Four former executives of Qwest Communications were indicted for fraud, Attorney General John Ashcroft announced Tuesday.

The four were indicted on 12 counts by a federal grand jury in Denver. They are accused of devising a scheme to create more than $33 million in revenue by wrongly reporting a purchase order with the Arizona School Facilities Board, in violation of Security and Exchange Commission rules.

The government says Qwest sold equipment including materials to create Internet access to the statewide school computer network, billed the customer and held the merchandise for later delivery. In violation of SEC rules, they booked the revenue before the merchandise was delivered.

The company also knowingly filed false documents to hide its actions, the Justice Department said.

"As we continue our efforts to battle corporate fraud, our message is clear. We will protect the integrity of our markets by punishing those who falsify financial information out of sheer greed," Ashcroft said in a statement.

Arrest warrants were issued for Grant Graham of Evergreen, Colo., chief financial officer for Qwest's global business unit; Thomas Hall of Englewood, Colo., a senior vice president in the global business unit; John Walker of Littleton, Colo., a vice president in the unit; and Bryan Treadway of Atlanta, an assistant controller.

Qwest had been under investigation by both the Justice Department and the Securities and Exchange Commission and was the subject of congressional hearings into its financial practices.

The Justice Department said Tuesday that its investigation was continuing.

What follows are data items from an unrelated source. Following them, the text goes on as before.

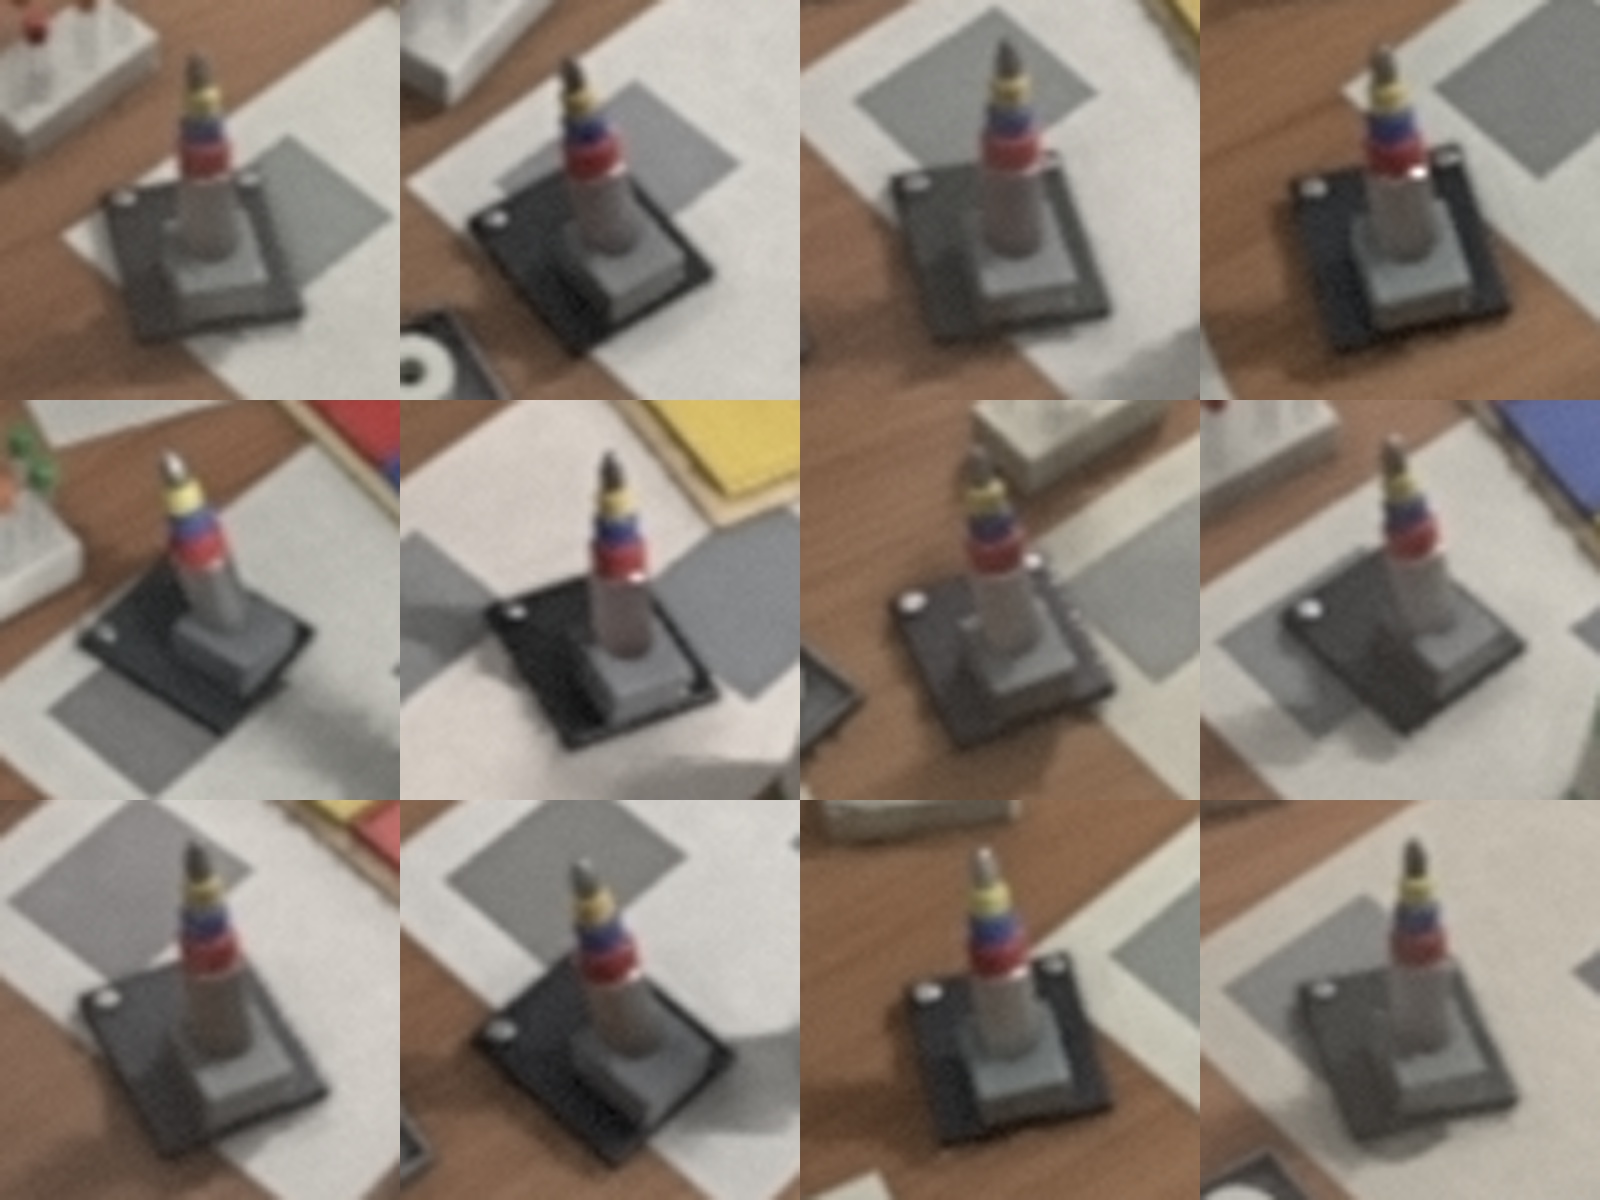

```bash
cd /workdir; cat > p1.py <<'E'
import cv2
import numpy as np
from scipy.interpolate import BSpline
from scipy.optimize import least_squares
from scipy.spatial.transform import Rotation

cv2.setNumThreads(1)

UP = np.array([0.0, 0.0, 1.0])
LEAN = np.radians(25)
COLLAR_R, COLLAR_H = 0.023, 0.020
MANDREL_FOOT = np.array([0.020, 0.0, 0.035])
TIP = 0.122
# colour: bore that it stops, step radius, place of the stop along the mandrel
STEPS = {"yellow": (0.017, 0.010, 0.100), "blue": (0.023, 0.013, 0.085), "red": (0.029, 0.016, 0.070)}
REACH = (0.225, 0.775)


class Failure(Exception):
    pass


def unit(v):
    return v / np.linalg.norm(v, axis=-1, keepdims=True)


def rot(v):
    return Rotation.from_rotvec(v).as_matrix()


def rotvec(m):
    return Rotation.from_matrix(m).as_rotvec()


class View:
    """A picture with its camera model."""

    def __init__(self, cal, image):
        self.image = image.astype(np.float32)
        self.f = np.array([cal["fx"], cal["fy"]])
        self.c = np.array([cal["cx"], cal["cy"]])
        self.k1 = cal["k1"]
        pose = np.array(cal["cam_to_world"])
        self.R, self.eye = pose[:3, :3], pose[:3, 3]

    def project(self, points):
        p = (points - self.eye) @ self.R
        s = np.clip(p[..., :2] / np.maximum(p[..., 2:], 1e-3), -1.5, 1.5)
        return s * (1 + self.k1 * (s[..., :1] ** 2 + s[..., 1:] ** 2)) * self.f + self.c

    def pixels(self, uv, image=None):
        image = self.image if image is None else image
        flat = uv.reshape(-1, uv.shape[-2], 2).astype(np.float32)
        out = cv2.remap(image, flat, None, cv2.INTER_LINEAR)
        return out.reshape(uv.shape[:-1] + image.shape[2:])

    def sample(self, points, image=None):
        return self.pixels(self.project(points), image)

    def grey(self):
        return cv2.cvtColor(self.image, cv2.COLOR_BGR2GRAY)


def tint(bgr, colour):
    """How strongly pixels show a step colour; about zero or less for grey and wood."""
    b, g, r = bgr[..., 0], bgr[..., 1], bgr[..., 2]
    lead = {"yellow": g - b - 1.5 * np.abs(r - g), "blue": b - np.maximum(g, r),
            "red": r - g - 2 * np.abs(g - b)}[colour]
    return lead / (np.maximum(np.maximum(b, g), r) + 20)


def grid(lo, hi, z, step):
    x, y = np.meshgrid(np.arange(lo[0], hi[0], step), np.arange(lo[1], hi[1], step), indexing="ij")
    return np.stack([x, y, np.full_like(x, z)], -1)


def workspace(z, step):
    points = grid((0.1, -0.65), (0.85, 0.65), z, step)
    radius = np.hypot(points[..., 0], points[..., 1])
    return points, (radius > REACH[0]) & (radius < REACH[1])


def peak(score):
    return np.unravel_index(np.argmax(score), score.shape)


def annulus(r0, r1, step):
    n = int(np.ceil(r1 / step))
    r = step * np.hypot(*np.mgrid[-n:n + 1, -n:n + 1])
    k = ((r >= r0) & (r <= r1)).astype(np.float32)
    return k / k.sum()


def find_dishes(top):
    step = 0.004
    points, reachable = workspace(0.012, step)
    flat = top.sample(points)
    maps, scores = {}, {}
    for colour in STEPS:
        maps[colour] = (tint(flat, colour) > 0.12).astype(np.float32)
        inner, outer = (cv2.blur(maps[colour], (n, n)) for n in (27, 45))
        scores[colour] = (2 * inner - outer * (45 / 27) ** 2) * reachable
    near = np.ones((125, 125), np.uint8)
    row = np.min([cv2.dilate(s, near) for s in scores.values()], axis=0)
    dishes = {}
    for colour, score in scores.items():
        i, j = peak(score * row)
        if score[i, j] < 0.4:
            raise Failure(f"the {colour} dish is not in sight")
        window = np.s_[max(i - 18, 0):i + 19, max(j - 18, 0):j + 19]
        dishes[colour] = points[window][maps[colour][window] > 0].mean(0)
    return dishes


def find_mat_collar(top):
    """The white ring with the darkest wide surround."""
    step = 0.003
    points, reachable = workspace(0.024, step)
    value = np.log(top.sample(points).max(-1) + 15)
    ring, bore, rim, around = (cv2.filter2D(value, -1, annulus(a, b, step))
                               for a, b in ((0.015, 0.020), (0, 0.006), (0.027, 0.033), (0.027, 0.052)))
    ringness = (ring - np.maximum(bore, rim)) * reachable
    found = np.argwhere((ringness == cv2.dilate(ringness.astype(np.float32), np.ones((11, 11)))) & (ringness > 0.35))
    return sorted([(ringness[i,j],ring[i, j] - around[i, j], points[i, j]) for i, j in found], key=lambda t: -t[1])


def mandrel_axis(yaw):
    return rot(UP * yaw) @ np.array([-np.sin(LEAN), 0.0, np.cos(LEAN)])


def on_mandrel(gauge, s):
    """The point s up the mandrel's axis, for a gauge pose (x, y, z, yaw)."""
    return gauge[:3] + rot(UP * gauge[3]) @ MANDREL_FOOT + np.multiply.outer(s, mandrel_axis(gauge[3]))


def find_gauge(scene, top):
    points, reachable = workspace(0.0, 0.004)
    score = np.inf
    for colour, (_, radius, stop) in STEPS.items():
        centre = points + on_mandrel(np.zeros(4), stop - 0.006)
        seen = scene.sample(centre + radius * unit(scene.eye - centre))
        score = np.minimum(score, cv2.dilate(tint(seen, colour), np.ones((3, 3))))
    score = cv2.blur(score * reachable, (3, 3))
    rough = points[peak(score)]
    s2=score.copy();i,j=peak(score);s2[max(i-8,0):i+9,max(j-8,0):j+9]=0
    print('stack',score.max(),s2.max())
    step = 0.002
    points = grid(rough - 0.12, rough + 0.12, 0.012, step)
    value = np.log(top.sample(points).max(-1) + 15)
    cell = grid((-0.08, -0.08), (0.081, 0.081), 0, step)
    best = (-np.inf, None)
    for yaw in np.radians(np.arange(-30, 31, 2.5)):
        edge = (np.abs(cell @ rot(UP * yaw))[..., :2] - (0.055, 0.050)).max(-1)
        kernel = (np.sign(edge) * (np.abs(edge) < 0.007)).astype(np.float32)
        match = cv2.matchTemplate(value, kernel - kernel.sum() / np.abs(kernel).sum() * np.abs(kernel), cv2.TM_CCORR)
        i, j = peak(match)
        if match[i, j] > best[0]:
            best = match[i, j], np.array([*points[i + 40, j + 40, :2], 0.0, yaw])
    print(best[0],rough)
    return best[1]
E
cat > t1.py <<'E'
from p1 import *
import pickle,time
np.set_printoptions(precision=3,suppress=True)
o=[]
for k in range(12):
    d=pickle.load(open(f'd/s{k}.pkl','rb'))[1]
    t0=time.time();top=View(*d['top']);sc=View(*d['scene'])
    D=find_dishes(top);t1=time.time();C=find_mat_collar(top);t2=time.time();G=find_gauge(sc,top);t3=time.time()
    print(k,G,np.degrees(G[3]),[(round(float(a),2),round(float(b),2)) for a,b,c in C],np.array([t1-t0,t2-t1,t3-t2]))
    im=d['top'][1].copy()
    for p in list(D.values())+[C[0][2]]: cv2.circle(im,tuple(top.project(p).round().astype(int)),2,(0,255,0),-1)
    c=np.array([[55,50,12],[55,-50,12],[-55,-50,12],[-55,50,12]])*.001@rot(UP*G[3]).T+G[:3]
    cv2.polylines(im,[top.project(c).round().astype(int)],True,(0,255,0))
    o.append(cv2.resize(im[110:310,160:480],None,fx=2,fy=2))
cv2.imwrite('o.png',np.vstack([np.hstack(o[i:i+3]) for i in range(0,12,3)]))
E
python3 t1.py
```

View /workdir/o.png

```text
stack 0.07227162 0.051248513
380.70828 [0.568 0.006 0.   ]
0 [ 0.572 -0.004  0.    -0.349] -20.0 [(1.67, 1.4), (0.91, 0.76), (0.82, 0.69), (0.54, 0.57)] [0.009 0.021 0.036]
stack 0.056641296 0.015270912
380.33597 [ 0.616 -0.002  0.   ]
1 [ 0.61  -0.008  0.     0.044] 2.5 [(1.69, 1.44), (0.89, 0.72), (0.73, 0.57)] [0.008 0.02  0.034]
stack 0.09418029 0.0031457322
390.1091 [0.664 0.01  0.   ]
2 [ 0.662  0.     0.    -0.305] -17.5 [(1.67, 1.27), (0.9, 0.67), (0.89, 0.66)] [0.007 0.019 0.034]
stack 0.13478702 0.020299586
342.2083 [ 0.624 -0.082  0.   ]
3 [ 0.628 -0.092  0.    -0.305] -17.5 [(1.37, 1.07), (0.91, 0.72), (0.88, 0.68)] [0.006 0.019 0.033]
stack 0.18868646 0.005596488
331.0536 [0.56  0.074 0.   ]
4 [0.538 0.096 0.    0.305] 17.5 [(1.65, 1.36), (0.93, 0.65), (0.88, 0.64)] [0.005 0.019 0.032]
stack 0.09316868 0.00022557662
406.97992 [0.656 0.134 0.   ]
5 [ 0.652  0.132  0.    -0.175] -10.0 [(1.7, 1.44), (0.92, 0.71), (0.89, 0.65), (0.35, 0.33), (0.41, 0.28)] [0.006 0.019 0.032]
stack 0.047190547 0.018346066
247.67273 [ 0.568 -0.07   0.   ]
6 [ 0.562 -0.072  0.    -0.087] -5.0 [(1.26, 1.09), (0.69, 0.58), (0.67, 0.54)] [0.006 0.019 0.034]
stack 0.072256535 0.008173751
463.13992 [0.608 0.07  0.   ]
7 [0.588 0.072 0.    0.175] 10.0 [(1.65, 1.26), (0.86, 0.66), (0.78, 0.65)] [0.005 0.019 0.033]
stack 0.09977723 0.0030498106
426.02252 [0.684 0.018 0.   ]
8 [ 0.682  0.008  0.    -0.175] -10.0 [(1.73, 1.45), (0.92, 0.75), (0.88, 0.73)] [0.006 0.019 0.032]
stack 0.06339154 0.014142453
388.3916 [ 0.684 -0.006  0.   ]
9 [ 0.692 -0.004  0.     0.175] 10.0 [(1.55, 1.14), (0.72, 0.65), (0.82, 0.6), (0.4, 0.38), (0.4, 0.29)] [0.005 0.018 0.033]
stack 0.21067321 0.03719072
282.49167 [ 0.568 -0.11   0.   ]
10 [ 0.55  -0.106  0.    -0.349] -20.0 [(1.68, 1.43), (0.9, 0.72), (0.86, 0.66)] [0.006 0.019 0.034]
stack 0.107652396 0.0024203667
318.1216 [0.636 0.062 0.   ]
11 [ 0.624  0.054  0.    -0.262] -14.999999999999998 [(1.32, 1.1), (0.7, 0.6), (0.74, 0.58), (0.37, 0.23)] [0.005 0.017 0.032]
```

The probes have examined whether Qwest artificially inflated its revenues by swapping network capacity with another scandal-plagued telecommunications company, Global Crossing Ltd.

The company said it was restating its financial reports for 1999 to 2001 because of accounting errors, including $950 million in revenue booked from swaps.

The company fired Arthur Andersen LLP, the auditing firm that was convicted of obstruction of justice in the Enron collapse, and brought in KPMG LLP in June to look at its books.

Last June, chief executive Joseph Nacchio resigned under fire. Thousands of workers have been laid off and the company's stock plummeted. Lawmakers have charged that Qwest executives cashed in millions of dollars in options before the stock fell.

The House Energy and Commerce Committee in December completed its own probe into Qwest's business practices.

Qwest has had other woes as well. In August, Qwest agreed to pay the state of Colorado $1 million, plus payments to customers, to settle complaints that it failed to adequately inform consumers of the least expensive telephone service they could obtain, instead encouraging them to buy pricer packages. Others complained of poor customer service.

Qwest is the local phone company for 14 states extending from Minnesota west to Washington state and southwest to Arizona and New Mexico. It bought US West, one of the Baby Bells created from the breakup of AT&T, following a bidding war with Global Crossing.